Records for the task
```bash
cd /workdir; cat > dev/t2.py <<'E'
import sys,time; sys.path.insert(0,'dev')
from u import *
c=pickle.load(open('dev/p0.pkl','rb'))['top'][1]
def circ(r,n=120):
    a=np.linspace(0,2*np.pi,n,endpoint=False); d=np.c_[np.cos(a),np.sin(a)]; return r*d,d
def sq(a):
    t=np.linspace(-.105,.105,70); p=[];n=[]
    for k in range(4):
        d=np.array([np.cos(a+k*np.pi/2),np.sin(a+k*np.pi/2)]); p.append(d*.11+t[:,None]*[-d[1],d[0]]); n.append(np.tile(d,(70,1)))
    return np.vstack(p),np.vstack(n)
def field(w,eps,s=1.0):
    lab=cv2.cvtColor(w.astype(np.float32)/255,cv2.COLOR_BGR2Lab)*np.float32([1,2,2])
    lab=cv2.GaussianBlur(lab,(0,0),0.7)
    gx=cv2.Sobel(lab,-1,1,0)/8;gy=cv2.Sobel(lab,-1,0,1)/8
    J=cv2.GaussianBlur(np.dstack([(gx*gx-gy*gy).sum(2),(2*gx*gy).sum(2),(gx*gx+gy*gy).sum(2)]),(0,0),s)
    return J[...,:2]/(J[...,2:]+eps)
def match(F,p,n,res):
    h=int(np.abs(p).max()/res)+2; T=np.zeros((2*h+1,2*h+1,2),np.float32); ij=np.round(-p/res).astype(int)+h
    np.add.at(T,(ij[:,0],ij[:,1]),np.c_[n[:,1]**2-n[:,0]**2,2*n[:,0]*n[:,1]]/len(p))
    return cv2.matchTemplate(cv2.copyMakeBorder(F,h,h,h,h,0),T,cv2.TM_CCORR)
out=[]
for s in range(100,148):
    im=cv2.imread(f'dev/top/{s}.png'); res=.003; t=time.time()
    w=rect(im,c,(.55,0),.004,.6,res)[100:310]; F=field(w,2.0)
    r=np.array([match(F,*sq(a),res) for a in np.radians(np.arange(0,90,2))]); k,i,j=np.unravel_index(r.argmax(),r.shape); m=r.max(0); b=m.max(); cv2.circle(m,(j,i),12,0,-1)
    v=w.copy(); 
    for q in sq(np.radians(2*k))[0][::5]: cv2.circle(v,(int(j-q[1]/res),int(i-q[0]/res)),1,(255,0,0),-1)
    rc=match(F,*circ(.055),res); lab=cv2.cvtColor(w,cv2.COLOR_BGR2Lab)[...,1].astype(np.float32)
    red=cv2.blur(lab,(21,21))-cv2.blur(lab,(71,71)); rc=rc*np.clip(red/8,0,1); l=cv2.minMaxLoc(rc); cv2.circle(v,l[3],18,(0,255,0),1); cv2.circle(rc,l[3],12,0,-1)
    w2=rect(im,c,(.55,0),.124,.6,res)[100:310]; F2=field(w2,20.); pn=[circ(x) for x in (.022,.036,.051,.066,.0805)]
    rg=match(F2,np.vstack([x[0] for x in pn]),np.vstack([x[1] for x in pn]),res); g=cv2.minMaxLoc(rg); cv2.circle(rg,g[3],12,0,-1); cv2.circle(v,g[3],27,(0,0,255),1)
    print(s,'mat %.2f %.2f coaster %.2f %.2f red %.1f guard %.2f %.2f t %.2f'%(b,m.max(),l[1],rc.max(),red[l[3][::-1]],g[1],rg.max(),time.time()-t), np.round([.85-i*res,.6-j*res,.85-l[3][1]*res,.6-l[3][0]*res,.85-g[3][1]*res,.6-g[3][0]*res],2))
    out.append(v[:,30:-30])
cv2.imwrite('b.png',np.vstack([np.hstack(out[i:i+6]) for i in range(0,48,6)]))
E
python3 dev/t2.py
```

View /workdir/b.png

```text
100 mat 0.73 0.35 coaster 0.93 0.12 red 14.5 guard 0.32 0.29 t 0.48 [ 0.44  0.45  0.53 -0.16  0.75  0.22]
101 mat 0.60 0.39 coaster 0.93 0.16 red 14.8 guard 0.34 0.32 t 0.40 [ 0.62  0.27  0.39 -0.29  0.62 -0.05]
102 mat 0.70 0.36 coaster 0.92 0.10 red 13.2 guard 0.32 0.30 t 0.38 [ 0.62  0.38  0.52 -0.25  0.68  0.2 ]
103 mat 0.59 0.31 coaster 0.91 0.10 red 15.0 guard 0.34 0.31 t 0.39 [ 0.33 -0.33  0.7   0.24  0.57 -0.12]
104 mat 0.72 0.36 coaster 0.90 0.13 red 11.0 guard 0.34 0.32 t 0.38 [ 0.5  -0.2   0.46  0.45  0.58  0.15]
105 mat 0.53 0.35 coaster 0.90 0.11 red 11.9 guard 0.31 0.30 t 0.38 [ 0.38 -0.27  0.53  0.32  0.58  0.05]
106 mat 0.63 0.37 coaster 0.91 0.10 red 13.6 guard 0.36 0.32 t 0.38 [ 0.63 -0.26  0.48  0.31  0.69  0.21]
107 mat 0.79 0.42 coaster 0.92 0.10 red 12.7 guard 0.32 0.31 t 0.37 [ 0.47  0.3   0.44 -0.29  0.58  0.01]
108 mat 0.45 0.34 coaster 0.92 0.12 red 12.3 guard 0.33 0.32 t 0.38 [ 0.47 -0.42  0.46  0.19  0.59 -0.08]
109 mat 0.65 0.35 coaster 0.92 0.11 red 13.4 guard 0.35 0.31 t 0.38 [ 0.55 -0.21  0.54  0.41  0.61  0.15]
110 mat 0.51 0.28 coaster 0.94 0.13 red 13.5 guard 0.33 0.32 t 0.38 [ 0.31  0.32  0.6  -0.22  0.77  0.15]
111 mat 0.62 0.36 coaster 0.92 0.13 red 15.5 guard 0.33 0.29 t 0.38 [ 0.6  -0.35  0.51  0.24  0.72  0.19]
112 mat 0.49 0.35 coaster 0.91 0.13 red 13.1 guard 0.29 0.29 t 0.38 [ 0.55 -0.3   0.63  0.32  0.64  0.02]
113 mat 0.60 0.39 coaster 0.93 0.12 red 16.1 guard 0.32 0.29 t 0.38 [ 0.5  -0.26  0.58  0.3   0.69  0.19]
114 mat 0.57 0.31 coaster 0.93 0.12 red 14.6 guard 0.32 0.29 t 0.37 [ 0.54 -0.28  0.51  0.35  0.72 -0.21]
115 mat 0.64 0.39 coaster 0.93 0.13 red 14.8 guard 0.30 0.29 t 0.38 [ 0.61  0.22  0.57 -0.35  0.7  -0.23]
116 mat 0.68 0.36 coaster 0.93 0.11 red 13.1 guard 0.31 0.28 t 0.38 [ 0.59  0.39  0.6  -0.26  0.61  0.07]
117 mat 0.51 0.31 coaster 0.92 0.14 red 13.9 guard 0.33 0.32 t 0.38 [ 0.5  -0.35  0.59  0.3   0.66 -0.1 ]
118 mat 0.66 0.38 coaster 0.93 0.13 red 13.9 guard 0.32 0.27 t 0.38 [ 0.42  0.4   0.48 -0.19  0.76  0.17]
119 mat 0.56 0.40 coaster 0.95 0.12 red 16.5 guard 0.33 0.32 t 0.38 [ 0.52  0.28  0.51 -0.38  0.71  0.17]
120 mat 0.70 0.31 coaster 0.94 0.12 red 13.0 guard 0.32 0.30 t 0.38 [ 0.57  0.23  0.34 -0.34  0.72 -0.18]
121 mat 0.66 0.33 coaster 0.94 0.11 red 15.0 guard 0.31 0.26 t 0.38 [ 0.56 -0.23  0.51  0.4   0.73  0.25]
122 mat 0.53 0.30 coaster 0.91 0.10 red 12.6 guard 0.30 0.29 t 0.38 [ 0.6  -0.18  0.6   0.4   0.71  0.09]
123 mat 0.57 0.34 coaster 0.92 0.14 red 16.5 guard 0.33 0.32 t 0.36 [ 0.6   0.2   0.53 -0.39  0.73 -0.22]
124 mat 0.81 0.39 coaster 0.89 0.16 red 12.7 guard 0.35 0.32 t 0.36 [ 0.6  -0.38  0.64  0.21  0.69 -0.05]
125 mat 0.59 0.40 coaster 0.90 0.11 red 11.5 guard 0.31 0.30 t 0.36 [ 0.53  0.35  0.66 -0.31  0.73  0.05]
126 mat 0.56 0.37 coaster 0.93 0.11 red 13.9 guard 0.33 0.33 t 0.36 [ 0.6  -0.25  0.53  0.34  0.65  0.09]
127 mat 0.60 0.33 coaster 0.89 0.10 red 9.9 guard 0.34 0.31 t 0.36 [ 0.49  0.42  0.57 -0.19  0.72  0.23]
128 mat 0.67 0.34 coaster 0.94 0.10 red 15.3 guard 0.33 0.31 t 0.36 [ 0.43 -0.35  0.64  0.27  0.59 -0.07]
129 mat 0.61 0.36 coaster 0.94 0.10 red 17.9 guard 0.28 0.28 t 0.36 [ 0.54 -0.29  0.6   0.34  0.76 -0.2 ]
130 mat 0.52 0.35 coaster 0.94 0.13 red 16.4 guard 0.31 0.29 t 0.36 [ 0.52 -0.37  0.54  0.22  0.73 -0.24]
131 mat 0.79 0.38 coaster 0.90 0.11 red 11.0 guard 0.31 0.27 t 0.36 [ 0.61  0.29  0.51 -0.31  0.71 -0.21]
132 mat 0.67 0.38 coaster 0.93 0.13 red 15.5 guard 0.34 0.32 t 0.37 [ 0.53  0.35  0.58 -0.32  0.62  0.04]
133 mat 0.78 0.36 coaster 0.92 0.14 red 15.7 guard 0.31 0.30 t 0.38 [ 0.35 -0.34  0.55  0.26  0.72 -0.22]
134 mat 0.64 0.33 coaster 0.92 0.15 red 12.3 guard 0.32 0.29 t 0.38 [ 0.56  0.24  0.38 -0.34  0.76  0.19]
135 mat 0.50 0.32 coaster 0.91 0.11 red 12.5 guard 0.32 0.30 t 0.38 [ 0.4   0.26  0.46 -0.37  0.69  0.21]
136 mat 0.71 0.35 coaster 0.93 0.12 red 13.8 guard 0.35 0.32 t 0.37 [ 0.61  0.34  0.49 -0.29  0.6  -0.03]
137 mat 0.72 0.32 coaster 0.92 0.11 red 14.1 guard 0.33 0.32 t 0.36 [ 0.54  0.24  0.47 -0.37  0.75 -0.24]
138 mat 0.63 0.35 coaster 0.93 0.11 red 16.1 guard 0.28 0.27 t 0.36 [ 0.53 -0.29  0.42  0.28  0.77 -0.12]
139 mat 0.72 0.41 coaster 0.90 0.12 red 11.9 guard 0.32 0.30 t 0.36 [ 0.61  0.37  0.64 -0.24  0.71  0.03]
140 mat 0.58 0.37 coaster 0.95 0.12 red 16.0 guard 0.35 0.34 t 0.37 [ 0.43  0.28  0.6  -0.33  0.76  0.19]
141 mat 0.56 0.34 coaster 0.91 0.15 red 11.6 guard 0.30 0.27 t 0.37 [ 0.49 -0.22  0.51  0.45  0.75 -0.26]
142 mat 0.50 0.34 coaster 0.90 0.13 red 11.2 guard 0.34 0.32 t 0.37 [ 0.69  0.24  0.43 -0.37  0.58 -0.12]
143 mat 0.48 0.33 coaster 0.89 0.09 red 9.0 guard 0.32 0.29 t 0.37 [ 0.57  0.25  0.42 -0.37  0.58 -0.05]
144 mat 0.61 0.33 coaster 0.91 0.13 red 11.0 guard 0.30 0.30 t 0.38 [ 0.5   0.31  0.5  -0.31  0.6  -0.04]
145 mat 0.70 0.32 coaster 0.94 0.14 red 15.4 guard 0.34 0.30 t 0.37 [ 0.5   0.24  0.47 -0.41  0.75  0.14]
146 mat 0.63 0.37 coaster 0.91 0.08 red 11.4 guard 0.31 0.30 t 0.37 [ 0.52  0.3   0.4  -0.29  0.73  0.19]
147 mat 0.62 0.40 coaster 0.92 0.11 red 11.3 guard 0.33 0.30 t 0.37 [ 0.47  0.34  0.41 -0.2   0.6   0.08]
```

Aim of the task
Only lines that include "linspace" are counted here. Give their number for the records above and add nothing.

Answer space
2